Как только доктор Хичмаф ушел, Миллисент Де Фрейн выпрыгнула из постели с проворством юнца, обула домашние тапочки и, подойдя к трафальгарскому стулу с вертикальной спинкой, буквально выпалила следующее:

— Все они шарлатаны, Альберт, но кто знает: возможно, когда мы просто слегка подавлены, в нас уже сидит какой-то смертельный вирус, и он как раз сведет нас в могилу… Ты взглянул хоть краем глаза на ту бумажку, которую он тебе написал? Ты ведь так ловко умеешь читать все, что попадается под руки…

— Я пришел попрощаться с вами, Миллисент, мэм, — сказал я. — Я не могу этого выносить.

— Чего? — спросила она.

— Всего.

— Ты имеешь в виду — меня, — подытожила она.

Она молниеносно бросилась к косолапому ломберному столику из красного дерева и, достав из ящика пистолет, направила его на меня.

— Сейчас же объясни, что ты сказал, — закричала она. — И не думай, будто я шучу. Если я застрелю тебя, об этом никто не узнает — кроме тебя, но все произойдет так быстро, что ты попадешь в рай, не успев ничего толком понять. Полагаю, ты веришь в рай…

— Нет, я не принимаю его всерьез.

— Лучше уж убить тебя, чем любить, — сказала она и положила пистолет обратно в ящик.

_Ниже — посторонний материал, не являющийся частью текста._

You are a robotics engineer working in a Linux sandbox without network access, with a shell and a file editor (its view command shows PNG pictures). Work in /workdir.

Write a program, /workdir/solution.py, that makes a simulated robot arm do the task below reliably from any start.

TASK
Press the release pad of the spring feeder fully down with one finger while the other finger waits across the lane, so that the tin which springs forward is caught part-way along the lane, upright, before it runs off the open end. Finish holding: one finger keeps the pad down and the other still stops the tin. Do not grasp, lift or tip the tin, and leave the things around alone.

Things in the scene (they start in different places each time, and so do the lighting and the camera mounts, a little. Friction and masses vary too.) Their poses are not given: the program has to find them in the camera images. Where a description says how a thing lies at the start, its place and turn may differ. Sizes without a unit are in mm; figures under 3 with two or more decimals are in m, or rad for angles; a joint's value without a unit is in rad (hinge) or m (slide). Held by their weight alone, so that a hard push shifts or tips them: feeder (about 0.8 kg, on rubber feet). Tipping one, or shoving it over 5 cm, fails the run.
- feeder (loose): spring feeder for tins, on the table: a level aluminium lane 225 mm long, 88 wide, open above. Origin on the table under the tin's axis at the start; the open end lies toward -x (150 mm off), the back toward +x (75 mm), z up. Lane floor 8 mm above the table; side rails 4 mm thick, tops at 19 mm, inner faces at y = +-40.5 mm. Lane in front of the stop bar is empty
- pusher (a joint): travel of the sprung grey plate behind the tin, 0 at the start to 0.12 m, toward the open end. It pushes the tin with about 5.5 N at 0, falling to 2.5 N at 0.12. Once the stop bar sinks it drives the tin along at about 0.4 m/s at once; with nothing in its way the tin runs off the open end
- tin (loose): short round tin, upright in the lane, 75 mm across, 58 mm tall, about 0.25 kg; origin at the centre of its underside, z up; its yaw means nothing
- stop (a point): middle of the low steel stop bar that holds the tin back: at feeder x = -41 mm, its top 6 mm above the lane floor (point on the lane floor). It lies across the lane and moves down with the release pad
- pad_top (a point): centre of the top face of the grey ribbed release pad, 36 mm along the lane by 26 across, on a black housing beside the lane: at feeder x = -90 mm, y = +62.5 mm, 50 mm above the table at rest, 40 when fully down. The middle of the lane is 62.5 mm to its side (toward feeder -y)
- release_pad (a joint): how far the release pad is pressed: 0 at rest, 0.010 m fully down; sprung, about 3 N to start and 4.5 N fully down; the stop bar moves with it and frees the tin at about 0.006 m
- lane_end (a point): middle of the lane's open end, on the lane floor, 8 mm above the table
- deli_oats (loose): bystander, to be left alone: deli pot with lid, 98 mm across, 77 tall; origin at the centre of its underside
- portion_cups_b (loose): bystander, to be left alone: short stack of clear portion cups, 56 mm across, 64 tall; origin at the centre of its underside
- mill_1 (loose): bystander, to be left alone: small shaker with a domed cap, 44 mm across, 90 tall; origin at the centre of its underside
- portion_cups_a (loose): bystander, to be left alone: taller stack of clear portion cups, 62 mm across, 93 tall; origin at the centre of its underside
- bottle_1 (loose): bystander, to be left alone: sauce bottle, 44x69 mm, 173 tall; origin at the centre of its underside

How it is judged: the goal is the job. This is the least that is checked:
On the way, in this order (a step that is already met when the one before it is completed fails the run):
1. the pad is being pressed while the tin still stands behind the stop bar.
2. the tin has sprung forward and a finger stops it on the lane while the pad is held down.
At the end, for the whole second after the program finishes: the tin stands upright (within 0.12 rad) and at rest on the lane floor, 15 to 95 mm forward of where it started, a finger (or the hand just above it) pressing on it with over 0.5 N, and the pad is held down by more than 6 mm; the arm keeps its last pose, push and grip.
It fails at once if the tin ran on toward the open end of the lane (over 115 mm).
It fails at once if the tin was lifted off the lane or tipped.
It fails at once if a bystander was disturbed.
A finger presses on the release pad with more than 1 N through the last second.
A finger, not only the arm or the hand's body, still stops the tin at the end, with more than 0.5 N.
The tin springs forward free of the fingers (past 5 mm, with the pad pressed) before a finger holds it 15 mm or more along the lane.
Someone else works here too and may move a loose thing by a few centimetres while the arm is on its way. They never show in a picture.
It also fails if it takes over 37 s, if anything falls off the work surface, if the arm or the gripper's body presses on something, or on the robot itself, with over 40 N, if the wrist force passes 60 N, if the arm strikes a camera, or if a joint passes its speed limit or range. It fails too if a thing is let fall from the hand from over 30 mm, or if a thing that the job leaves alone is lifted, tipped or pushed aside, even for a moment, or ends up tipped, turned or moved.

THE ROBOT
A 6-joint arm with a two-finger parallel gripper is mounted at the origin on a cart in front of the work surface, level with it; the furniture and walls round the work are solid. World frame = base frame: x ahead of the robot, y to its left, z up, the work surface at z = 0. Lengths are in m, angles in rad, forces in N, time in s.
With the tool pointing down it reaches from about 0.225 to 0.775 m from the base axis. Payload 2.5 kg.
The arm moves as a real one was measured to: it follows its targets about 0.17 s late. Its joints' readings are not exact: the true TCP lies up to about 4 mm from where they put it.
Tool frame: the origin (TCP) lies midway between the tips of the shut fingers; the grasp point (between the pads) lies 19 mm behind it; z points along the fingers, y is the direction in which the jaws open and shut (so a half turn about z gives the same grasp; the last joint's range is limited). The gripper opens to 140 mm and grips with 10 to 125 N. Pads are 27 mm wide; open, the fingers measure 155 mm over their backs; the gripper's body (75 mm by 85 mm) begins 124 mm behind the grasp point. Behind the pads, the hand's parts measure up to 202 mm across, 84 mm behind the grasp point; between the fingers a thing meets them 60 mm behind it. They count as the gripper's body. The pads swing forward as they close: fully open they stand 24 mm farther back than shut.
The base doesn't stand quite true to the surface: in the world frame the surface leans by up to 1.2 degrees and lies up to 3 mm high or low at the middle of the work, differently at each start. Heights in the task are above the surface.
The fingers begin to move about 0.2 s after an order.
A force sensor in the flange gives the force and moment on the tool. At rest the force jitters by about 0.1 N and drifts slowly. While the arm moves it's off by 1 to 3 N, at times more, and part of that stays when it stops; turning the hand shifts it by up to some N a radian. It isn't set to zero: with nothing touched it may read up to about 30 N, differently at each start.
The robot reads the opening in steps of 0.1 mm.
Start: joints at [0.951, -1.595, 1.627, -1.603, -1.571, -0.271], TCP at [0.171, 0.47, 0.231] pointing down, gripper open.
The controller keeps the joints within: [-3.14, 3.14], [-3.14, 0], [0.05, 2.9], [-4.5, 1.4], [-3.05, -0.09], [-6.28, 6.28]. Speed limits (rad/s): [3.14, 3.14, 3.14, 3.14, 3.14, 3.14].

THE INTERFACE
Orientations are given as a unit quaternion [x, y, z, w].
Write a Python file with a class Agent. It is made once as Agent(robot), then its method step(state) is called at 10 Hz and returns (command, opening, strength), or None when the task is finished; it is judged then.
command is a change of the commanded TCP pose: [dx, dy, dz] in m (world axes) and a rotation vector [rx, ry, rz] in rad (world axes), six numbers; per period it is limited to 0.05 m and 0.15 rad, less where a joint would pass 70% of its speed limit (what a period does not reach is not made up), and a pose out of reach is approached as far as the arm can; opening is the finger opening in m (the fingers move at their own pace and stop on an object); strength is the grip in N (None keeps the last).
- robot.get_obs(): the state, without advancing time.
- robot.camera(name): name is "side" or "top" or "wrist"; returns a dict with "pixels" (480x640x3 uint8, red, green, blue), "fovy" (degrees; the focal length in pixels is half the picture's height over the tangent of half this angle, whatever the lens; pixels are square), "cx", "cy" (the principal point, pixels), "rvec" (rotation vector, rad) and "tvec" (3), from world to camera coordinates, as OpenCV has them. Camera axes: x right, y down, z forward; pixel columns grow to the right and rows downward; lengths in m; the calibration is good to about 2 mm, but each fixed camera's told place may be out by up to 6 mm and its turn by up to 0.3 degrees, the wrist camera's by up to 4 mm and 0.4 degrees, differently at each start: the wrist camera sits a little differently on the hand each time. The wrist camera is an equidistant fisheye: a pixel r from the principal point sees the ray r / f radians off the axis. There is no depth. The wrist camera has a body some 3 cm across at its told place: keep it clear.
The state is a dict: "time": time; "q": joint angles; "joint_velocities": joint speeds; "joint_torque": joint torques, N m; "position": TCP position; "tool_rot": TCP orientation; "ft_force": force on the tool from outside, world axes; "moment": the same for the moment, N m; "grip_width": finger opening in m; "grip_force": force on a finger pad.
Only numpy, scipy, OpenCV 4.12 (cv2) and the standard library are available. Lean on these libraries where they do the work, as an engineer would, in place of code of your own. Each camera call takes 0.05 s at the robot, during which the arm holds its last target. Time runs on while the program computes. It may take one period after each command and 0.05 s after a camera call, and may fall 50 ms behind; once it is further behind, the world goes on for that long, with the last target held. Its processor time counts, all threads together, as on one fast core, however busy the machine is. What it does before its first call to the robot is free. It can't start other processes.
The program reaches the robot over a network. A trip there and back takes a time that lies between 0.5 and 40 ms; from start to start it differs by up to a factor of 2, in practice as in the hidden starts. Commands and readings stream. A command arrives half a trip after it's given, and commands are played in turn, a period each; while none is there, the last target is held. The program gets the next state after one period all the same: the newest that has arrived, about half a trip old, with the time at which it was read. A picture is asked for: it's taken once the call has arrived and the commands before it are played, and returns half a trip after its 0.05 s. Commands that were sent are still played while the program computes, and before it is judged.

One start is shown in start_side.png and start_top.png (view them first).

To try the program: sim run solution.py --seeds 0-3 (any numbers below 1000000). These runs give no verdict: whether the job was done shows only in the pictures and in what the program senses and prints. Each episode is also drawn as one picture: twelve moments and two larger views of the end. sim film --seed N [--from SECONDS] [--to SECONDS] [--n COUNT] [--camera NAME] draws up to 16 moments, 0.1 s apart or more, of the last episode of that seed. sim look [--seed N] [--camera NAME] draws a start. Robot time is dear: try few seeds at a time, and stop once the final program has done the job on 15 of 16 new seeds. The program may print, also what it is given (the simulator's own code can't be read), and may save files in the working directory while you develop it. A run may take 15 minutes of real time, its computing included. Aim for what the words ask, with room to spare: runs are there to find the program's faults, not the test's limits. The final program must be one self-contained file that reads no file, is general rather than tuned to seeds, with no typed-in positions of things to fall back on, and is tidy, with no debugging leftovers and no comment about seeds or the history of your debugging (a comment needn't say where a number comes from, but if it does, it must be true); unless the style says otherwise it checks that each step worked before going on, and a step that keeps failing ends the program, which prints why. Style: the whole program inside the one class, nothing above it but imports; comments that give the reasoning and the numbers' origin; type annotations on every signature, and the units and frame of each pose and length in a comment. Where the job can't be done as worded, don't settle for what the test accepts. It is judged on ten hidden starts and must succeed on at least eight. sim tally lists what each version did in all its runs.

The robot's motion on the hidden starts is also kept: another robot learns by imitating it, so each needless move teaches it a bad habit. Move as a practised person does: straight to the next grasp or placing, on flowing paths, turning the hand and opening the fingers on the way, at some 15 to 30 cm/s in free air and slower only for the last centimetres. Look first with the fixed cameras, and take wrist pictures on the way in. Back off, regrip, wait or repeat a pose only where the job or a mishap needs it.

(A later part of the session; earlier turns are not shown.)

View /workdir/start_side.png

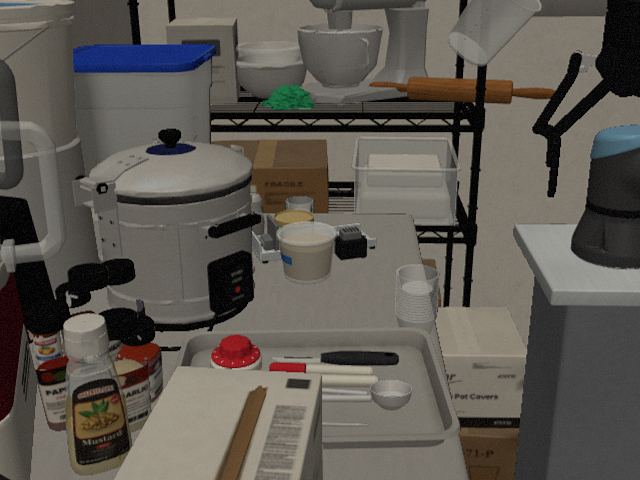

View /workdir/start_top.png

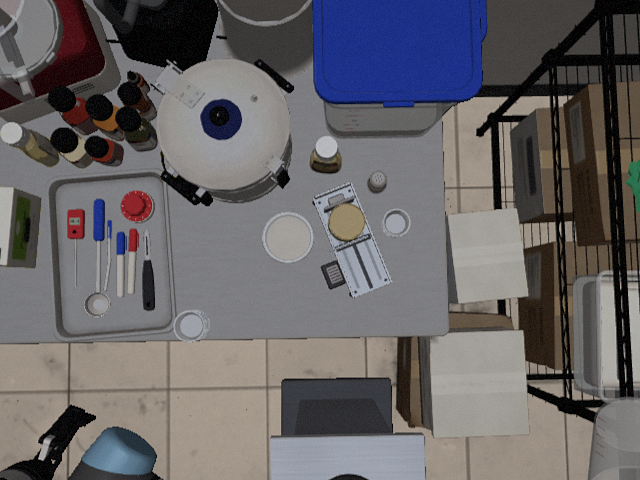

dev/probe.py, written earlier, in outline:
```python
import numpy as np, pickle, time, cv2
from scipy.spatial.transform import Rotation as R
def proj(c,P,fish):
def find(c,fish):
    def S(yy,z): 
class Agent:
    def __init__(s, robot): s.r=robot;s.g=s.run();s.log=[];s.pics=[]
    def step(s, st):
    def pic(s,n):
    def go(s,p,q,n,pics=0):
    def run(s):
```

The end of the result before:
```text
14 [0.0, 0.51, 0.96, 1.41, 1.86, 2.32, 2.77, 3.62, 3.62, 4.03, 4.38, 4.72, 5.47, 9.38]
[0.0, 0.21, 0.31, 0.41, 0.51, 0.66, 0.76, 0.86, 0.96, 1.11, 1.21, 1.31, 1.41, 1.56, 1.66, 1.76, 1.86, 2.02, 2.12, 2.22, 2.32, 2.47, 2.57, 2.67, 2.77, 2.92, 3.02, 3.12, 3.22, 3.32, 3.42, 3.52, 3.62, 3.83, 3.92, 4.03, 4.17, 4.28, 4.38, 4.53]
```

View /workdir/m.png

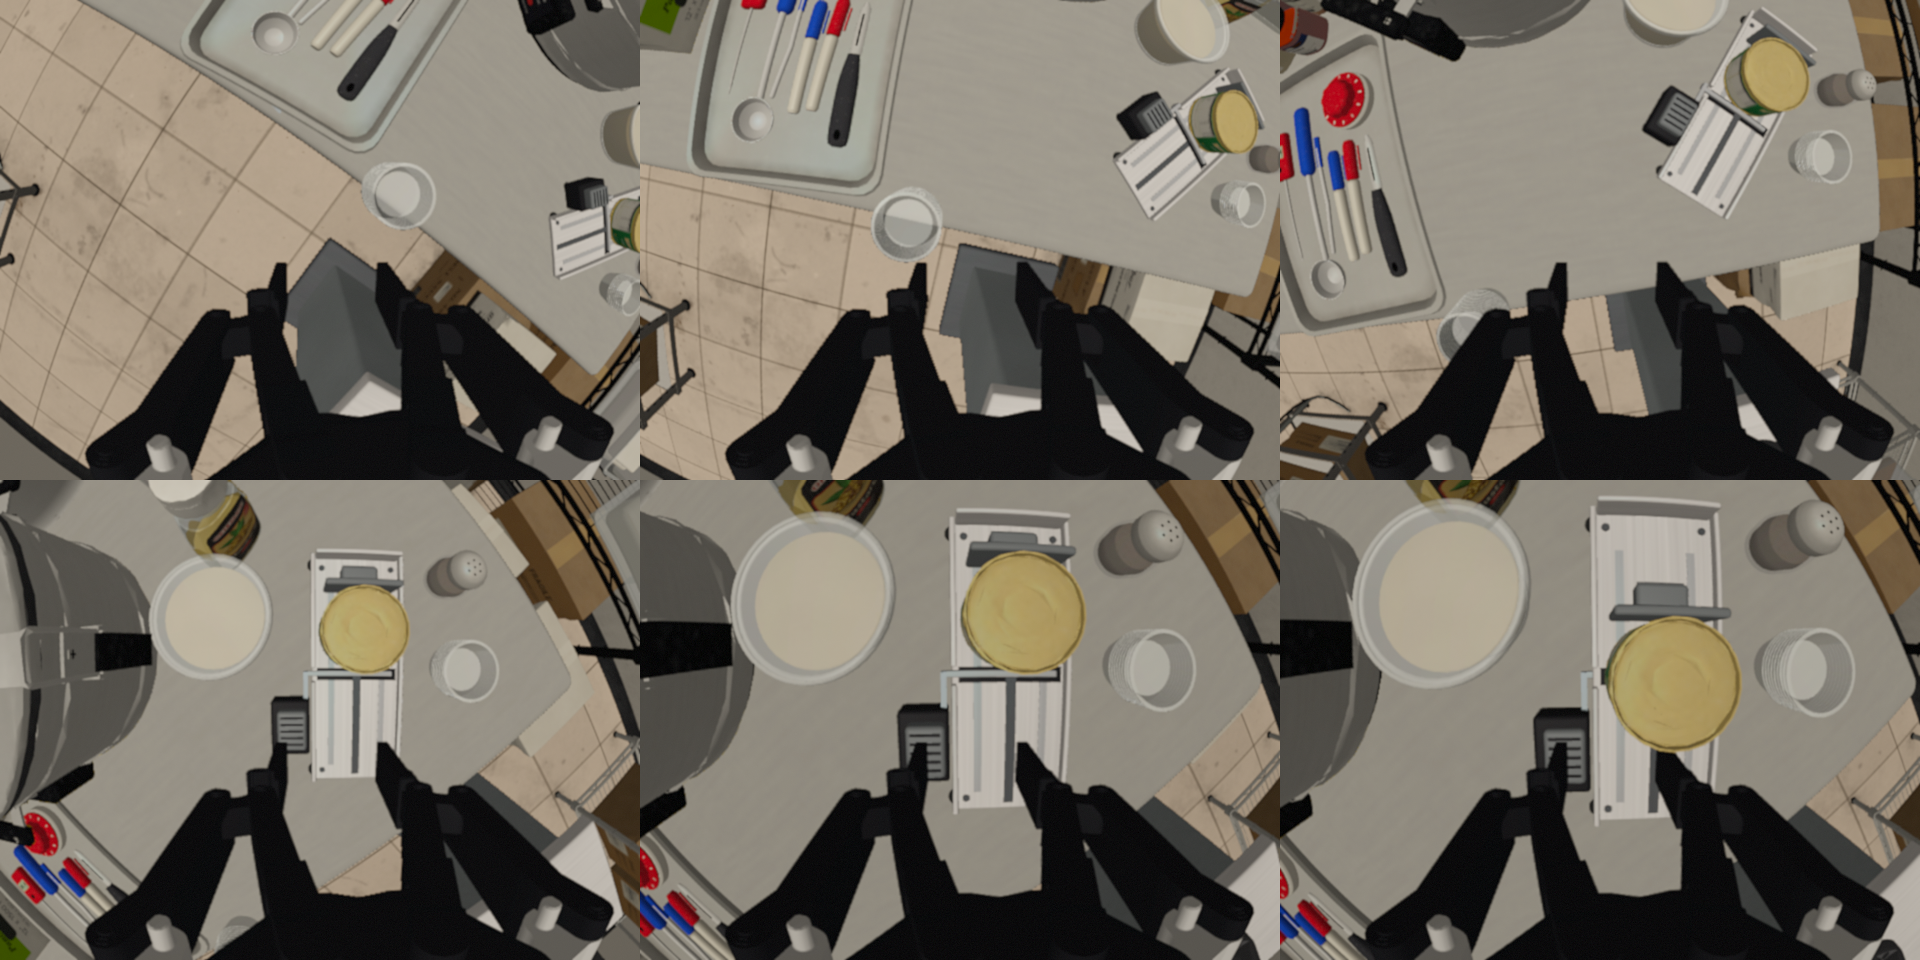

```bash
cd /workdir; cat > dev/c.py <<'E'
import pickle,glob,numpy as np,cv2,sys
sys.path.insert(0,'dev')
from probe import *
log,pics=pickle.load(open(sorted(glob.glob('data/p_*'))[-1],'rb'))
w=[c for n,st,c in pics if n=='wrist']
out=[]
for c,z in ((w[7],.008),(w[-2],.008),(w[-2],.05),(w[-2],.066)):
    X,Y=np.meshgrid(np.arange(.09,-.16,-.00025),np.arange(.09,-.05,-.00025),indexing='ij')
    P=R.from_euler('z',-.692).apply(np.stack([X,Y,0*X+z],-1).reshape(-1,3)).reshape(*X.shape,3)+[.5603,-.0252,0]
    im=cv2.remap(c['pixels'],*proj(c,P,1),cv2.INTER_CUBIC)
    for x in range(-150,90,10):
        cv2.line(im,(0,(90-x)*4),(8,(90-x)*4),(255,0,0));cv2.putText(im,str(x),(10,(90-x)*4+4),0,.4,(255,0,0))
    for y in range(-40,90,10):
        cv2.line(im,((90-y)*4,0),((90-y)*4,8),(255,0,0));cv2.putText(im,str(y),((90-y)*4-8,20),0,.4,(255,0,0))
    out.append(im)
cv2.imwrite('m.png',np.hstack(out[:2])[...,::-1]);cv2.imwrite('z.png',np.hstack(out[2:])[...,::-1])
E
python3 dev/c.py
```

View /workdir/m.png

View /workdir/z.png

— Ты понимаешь Мима с Десятой авеню, — задумчиво проговорила она. — Почему и как — не знаю. Мои белые мемуаристы не понимали в нем ни шиша. Христиане жалели его, а иудеи хотели, чтобы он довольствовался слабым утешением. Понимаешь, и любовь, и справедливость — обычно лишь показные эмоции. Но ты, дорогой, в курсе всего. Я не могу тебя терять. Возможно, я убью тебя, но не отдам… Теперь подойди и поцелуй меня, ведь хотя твои щеки истекают кровью, ты еще никогда не был таким спелым, как помидор, и миловидным. Ах, какие волнистые волосы и серьезные брови!